Boring tech: Nikon D300, Tokina 11-16mm at 11mm, f/10, 1/50s, ISO 200, circular polarizer.

Click image for bigger. Image on flickr. G+ post.

Perils of photographing a waterfall

The image I posted yesterday needed some cleanup. The misting was so strong that within a few seconds, my filters would be covered in drops. Too fast to prevent by working fast, so I knew that digital tools would have to be involved in rescuing the images.
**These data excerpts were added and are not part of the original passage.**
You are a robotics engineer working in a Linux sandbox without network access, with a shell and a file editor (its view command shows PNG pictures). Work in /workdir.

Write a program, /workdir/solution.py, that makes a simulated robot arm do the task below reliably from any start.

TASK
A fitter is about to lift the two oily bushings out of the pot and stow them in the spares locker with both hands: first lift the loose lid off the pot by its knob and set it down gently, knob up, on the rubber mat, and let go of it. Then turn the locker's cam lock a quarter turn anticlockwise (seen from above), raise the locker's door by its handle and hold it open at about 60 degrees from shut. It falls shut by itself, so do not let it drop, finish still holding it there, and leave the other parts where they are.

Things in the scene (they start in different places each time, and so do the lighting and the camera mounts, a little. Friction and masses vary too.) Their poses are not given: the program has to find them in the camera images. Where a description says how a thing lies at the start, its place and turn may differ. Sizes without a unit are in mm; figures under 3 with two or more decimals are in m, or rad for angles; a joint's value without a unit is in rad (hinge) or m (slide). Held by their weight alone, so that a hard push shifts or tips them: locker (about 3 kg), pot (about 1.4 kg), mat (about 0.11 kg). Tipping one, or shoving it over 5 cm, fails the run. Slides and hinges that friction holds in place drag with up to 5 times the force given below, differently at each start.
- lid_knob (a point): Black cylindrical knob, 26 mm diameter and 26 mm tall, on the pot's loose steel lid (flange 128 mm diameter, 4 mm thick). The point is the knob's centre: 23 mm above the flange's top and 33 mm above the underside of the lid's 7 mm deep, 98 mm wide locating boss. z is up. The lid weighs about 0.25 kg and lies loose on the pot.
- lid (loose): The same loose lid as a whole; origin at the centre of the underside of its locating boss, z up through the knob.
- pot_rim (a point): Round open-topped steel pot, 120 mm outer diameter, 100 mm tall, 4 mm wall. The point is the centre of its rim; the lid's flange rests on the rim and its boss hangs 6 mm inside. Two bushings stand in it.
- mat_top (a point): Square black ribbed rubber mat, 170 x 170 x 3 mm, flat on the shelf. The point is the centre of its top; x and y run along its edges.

Right: Before extensive Photoshop spot healing tool work
Left: After

I had lots of trouble with drops on the filters as the below image will make very clear:

Amazing what is visible at 11mm and f/22. Obviously that image is a total loss apart from the novelty of showing it here. The dark corners are due to the stacked ND and polarizer and are visible when zoomed out all the way to 11mm on the Tokina 11-16mm and largely disappear when I apply lens distortion correction in Lightroom and crop a little. The price of stacking filters on a ultrawide lens I guess.

Monday, June 25, 2012


A rainbow forms in the mist sprayed by Rifle Falls in Rifle Falls State Park on the western slopes of the Rocky Mountains. A nice place to visit and camp in the walk-in tentsites (which are spectacular especially with kids - I don't understand why people like camping in movable homes). The falls are an easy walk from the walk-in tentsites either through a nice trail with lots of wild turkeys or over the dirt road. The falls themselves are overdeveloped and overvisited but very pretty and nice and cool on a record heat day in Colorado. Certainly a far cry from all the wildfires in the state at the moment. My heart goes out to all those affected. I'll post more later.

Falls. Buy a print.
Nikon D300, Tokina 11-16mm at 11 mm, f/16, 0.4s, ISO 200, circular polarizer and 4 stop ND filter to slow down the water.
Click for bigger. Same image on flickr. Same on G+.

Saturday, June 23, 2012

Stormy fall

This is a waterfall just above Lake Isabelle in the Indian Peaks Wilderness. I was out on a hike with friends that only went to Lake Isabelle and I continued on to the glacier which would have been a little much for my companions. I showed the map profile to my hike in a previous post already. This was the wrong time of day for good light but nevertheless, some clouds came in and provided some extra interest.

A storm brewing
A storm brewing. Buy a print. Click photo for bigger on my smugmug site.
Photo data: Nikon D300, Tokina 11-16 mm at 13 mm, f/16, 0.5 s, ISO 200, 4 stop ND + polarizer.
Image on flickr. Image on Google+.

You can barely see Navajo peak peeking out above the falls. Above Lake Isabelle, the landscape is just teeming with Marmots. I must have seen more than 20 or so. I took a picture of one with my phone:

Marmot peaks
Post on Google+

They are quite funny.

Thursday, June 21, 2012

The Map module - anatomy of a hike

Just wanted to remark that I really like the new Map module in Lightroom 4. On an outing, what I do is use my iPhone with MotionX-GPS to generate a track log and then import that track into Lightroom. Then I just automatically tag all images I shot that time. Below is for example the Lightroom Map view this Tuesday afternoon's hike up to Isabelle Glacier from Brainard Lake in the Indian Peaks.

Click for bigger.
There will be some actual images from this place later.

Sunday, June 10, 2012


The lighthouse. Buy a print.
Nikon D300, Nikkor 18-55 mm f/3.5-5.6 at 20 mm, f/11, 1/500s (Sunny 16 rule), ISO 200
Image on flickr. Image in a Google+ post.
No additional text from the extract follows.